Валя была застигнута врасплох.
— Замуж?
Она боялась поверить его серьезности. Конечно, он влюблен, но замуж, так скоро, так неожиданно... Хотя Толя никак не мог сейчас шутить. Взгляд его стал по-детски доверчивым, открытым, настойчивым, глаза блестели, смотрел прямо, ожидал немедленного ответа, держа кресло наперевес.
Она знала, что уже любит его. Но на всю жизнь...
— Послушай, это так скоро, неожиданно. Ты можешь подождать немного?
— Чего ждать, Валя?
— Я... я должна поговорить с мамой.
— Попросишь благословения?
— Знаешь, она — мой единственный друг. Мама сейчас в Ленинграде. Мне надо с ней посоветоваться.
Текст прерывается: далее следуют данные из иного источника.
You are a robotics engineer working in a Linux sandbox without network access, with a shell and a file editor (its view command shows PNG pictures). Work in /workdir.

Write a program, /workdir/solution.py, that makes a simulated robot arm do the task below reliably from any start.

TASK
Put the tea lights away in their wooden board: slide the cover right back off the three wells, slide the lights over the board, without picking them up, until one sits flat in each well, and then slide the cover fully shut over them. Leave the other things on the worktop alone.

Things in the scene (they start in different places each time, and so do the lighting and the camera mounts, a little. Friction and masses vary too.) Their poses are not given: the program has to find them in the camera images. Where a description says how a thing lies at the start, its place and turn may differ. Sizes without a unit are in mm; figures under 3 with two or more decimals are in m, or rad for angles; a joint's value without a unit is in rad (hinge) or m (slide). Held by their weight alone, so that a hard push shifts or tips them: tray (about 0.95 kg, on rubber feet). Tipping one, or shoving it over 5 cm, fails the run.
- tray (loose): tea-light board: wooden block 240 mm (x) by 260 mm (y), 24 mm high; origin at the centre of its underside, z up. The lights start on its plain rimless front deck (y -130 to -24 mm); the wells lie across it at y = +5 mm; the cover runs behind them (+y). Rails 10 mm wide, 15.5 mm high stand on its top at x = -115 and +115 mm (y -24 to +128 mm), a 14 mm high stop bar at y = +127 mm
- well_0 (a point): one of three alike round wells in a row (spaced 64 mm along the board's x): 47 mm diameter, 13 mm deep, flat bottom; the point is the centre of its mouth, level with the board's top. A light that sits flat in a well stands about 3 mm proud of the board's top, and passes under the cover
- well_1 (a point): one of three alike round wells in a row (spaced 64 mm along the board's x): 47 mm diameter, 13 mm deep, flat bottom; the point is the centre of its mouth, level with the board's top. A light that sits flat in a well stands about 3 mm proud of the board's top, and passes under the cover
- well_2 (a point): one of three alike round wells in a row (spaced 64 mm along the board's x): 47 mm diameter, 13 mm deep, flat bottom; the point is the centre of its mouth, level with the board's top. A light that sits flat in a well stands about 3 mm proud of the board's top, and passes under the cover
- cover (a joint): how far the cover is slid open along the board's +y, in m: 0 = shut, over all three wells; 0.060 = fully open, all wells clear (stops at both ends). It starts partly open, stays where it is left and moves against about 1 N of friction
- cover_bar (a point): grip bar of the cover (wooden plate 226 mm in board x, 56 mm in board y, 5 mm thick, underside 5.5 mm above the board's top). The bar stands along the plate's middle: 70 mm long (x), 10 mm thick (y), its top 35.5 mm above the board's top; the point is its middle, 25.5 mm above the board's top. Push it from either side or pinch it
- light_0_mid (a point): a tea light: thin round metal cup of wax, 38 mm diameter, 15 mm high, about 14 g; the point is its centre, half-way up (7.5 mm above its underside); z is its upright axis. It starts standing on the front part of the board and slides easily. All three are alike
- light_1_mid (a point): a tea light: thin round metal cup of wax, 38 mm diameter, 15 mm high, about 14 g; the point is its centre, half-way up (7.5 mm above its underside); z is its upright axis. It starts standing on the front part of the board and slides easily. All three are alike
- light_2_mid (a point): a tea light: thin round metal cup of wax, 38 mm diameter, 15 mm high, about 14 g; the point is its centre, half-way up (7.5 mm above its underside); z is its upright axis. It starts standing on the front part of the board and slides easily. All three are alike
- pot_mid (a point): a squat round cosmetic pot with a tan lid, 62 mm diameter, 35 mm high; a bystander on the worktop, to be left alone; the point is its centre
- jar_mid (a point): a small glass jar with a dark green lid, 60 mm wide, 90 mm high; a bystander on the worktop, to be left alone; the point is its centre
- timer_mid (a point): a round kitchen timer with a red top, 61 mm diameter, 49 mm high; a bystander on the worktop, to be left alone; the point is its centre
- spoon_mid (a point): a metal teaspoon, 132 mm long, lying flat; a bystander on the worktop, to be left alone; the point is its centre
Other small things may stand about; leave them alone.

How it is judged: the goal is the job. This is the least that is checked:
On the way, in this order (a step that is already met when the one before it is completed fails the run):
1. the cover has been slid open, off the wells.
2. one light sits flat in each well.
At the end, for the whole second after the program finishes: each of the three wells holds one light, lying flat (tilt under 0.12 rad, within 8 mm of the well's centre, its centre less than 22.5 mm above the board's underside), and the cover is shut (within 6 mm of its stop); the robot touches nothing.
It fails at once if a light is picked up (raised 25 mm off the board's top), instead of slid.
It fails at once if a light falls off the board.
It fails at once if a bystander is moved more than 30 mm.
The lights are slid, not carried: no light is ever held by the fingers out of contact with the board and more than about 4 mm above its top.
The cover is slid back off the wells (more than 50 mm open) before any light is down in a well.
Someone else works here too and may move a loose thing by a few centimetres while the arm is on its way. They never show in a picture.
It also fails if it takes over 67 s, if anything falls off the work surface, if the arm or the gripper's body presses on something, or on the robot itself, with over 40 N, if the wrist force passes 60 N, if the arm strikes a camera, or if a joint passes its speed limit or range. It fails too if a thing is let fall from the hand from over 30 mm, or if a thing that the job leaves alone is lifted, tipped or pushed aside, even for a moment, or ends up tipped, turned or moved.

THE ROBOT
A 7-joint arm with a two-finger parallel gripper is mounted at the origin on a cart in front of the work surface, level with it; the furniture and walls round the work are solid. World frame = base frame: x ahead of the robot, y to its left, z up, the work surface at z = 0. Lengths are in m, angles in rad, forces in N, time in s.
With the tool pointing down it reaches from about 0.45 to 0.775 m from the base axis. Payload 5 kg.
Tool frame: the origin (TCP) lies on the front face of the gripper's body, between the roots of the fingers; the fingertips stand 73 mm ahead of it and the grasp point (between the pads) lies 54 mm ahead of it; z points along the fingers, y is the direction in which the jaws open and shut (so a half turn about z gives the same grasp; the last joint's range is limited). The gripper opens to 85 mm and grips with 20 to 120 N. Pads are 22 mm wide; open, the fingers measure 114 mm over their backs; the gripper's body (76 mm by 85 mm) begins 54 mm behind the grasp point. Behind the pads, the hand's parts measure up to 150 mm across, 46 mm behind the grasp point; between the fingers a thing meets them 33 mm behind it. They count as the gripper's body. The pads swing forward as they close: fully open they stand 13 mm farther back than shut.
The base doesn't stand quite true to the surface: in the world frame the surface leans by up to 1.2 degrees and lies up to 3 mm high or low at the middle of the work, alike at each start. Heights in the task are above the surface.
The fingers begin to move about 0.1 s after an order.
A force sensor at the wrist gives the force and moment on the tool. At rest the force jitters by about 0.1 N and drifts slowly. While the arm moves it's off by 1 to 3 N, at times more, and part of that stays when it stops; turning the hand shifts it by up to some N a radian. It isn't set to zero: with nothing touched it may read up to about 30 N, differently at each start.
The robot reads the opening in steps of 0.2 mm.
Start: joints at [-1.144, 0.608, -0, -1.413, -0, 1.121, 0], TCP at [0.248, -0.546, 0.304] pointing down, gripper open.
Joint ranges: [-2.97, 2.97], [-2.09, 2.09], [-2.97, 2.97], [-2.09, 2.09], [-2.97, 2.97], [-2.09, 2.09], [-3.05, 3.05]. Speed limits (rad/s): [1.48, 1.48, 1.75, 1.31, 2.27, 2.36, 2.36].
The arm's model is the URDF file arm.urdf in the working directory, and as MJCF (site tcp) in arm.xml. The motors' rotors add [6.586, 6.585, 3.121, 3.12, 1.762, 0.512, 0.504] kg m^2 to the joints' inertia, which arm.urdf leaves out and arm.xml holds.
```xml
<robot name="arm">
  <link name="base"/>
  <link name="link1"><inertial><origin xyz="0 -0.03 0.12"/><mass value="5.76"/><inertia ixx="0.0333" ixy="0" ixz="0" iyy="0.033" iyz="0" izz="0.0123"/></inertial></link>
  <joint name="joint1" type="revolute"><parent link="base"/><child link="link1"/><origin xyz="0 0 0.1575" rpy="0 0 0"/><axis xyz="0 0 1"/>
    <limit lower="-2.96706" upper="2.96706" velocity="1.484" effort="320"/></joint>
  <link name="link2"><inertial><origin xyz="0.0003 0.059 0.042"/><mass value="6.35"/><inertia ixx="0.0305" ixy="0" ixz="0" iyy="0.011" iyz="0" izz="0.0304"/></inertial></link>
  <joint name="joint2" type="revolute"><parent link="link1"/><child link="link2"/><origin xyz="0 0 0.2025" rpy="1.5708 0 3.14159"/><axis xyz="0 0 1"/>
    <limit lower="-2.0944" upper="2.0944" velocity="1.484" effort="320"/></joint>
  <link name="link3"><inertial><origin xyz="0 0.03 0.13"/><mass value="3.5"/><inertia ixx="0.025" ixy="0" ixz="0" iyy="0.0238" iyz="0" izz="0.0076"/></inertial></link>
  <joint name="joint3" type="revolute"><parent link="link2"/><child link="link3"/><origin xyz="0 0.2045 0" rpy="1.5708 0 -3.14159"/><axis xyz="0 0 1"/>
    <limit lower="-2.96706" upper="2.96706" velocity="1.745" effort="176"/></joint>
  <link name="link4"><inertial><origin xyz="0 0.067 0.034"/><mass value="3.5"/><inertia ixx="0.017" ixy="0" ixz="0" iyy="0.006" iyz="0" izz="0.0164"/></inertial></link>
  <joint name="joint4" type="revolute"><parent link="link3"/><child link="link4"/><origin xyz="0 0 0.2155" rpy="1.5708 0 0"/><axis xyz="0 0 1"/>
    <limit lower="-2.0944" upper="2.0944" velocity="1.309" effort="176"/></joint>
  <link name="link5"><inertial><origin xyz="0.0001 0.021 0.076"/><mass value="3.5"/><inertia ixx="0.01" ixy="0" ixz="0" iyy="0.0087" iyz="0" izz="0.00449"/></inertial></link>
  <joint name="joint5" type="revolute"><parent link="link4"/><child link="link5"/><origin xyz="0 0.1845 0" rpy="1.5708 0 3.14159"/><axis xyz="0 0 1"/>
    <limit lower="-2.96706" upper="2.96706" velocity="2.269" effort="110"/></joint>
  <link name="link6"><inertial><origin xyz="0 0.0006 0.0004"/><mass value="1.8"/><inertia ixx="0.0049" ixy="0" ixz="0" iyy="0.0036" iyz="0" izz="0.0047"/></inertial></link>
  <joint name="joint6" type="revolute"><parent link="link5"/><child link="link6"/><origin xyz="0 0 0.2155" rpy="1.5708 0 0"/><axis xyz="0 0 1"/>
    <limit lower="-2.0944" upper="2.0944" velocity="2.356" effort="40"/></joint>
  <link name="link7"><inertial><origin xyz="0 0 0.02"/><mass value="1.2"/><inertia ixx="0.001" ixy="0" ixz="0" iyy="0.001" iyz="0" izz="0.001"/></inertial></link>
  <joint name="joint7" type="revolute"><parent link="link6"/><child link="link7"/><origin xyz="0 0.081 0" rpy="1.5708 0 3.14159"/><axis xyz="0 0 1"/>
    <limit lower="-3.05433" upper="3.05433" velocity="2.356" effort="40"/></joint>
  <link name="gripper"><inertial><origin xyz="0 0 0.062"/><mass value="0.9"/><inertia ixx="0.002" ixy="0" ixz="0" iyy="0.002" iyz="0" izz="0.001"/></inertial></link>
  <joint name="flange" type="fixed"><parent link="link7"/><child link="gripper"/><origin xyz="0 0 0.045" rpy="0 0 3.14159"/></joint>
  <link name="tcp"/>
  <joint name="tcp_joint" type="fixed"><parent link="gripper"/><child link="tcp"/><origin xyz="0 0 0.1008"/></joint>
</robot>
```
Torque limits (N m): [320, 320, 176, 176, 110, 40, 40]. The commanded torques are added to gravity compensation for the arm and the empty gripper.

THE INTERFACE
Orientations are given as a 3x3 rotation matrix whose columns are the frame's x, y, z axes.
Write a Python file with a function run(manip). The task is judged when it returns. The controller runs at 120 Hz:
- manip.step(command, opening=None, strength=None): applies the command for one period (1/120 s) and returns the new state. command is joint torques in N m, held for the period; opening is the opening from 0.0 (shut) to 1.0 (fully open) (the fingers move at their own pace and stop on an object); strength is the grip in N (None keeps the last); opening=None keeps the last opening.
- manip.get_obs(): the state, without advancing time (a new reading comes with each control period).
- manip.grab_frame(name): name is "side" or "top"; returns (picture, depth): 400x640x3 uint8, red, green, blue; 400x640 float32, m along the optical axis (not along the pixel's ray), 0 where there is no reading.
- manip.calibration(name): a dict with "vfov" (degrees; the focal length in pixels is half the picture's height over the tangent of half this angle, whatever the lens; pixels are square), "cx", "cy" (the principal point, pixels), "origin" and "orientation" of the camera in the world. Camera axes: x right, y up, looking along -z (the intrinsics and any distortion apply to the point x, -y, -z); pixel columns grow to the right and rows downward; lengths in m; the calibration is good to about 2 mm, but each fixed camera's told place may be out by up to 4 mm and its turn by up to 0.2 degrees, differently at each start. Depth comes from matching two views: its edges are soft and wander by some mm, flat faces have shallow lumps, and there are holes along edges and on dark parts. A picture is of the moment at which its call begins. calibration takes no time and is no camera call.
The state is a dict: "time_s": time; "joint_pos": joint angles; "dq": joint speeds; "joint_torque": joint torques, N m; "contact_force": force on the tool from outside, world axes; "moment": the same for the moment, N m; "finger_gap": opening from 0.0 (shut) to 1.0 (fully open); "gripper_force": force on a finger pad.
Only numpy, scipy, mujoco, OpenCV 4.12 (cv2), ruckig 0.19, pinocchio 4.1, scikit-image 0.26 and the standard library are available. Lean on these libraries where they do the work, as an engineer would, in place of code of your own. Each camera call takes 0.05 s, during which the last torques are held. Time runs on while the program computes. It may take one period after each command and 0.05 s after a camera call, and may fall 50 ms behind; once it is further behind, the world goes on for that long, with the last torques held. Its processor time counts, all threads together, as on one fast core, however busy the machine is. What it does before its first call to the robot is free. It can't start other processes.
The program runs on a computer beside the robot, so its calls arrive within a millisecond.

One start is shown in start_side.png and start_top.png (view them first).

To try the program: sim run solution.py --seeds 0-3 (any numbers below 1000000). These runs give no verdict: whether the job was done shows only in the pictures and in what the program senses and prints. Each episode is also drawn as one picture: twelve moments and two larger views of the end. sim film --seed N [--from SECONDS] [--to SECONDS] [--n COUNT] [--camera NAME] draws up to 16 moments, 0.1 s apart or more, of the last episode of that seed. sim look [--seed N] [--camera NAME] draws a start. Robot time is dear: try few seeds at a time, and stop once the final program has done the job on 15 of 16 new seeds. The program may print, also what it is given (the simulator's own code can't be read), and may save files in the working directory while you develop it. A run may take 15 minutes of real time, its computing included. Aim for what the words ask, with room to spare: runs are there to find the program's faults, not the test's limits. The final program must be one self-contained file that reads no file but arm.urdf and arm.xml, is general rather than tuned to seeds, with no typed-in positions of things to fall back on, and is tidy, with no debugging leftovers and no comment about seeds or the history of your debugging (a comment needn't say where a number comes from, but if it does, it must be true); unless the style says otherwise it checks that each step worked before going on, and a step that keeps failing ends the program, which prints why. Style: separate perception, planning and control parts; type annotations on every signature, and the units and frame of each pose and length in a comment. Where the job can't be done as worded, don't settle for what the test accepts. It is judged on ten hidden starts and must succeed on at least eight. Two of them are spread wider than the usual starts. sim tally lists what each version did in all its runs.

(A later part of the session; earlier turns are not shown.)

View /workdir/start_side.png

Толя нахмурился. Она взяла его за руку, хотела успокоить. Молнией в голове пронеслась неясная тревога. Она вдруг с тоской подумала, насколько непрочно и недолговечно может быть ее счастье. Впервые так подумала...
— Ведь это очень серьезно. Пойми, Анатолий.
Серов решительно и быстро встал. Он не любил никакой неопределенности, был очень напорист и без лишних обсуждений определил: срок отъезда — сегодня.
— Что же, поезжай. Хотя, по правде говоря, все ясно, и что же тут обсуждать?
Поздно вечером он привез ее на Ленинградский вокзал и купил билет на «Красную стрелу».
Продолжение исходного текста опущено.